Donations dried up fast. Despite the Porters’ protestations of innocence, almost all of their old supporters fled. Some, no doubt, felt that they couldn’t trust the couple anymore. Others, perhaps, feared getting on the wrong side of Dolcefino, an aggressive reporter best known for bringing down Sylvester Turner, an African-American state representative then running for Houston mayor, with a damaging exposé—timed to run close to election day—that turned out to be anything but a model of fair and thorough reporting. A Texas Supreme Court justice later said that Dolcefino had helped decide the mayoral race by publishing a ginned-up story “knowing that it would create a false impression.”

The Porters’ legal exoneration finally came—proving, Carol says, “we were not crooks.” But by then, Kid Care was gone.

How had a “model charity” fallen so far, so fast? Were the Porters victims of a sensationalistic, ratings-hungry reporter—and an attorney general who too readily accepted his reports as fact? Had their impatience with “bean-counting” and sound business practices doomed them when Kid Care went from a self-funded mom-and-pop charity to one with a $1 million budget and 15 employees? Was Kid Care poorly served by a board of directors who didn’t exercise enough oversight? Or were the Porters brought down by the size of their ambitions for Kid Care—to not just feed hungry kids, but draw them out of the cycle of poverty?

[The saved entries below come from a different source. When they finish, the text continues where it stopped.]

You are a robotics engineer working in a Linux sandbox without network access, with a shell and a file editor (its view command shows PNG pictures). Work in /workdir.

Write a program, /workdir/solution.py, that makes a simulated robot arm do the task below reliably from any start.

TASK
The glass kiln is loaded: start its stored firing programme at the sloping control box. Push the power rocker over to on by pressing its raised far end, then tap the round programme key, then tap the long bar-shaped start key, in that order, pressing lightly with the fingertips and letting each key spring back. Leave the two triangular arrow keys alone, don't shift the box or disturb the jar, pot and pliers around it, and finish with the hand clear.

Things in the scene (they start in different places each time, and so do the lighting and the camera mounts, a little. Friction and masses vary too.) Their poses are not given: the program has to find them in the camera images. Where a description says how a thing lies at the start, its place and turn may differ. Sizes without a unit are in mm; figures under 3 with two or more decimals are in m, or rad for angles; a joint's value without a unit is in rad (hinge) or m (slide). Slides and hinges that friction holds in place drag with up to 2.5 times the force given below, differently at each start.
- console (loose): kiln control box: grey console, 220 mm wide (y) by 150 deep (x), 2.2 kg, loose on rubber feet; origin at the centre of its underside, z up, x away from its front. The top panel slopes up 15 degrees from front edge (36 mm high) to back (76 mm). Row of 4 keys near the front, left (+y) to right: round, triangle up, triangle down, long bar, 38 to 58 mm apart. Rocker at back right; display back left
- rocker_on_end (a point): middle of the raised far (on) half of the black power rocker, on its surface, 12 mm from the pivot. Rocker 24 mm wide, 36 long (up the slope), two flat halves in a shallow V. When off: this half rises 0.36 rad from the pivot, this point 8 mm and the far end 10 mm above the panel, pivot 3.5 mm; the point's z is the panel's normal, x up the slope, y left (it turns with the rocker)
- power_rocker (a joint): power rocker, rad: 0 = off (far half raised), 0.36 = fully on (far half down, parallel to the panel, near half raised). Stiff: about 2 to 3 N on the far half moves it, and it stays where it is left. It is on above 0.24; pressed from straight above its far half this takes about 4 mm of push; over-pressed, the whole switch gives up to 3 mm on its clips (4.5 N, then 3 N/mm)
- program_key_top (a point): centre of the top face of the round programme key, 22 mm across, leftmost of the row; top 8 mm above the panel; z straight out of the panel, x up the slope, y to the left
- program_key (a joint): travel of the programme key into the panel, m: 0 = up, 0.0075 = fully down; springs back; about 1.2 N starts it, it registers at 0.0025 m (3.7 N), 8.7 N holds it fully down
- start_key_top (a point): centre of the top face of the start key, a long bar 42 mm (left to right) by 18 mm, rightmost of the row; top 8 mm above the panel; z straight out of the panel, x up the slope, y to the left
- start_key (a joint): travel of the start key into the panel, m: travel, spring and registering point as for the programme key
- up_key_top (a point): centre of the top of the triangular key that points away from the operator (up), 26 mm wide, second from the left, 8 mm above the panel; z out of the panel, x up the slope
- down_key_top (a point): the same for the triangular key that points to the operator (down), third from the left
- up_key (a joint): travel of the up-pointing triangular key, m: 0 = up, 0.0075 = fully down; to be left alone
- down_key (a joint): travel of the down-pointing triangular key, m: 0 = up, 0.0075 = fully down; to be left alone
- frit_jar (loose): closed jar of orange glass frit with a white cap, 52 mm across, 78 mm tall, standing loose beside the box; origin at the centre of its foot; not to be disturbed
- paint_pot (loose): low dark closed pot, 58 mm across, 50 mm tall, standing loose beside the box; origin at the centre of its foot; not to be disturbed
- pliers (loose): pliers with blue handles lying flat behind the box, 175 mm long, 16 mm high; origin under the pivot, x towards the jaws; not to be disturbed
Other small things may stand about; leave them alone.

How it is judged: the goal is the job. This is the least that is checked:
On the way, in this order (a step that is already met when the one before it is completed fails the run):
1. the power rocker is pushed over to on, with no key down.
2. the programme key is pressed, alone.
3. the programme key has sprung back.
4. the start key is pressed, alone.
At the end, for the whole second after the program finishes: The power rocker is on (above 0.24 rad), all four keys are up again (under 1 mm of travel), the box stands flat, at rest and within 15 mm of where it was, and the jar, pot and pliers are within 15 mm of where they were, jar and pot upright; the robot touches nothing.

The answer, in all cases, is yes.

Carol and Hurt Porter both grew up in families that routinely offered helping hands to people down on their luck. She came from a middle-class, black Republican clan, growing up mostly in Brooklyn and on army bases in Germany. Her father was a career soldier. A generous one, as she tells it; Carol recalls seeing her parents sharing food with hungry Germans in the early 1950s. According to a Kid Care pamphlet written by Carol, Hurt’s mother, when he was growing up in Pittsburgh Pa., took in homeless folks to help them “get on their feet.”

A Kid Care delivery.The Porters were married in 1973. In the early years of their marriage, Carol worked as a registered nurse and Hurt as a union metalworker. They lived comfortably in their north Houston neighborhood, which was mostly black and poor. They began handing out food to the homeless and others, informally at first. By the mid-’70s, when their son Hurt III was born, Carol wanted to quit full-time nursing and expand the food handouts. The Porters had done well enough financially to buy a first house. Carol says they settled on a less-than-prosperous neighborhood, and a modest house in it, after Hurt told her: “You have to choose—a small house and feed people, or a big house and not feed people.”

Their monthly mortgage was around $300. Between Hurt’s well-paying job, Carol’s now part-time work as an RN, and a third source of income—overseeing nutrition levels at “day homes” (day care centers in private homes) for the Texas Department of Agriculture—they had enough money to live simply but well, and to begin a systematic feeding program, paid for at first out of their own pockets.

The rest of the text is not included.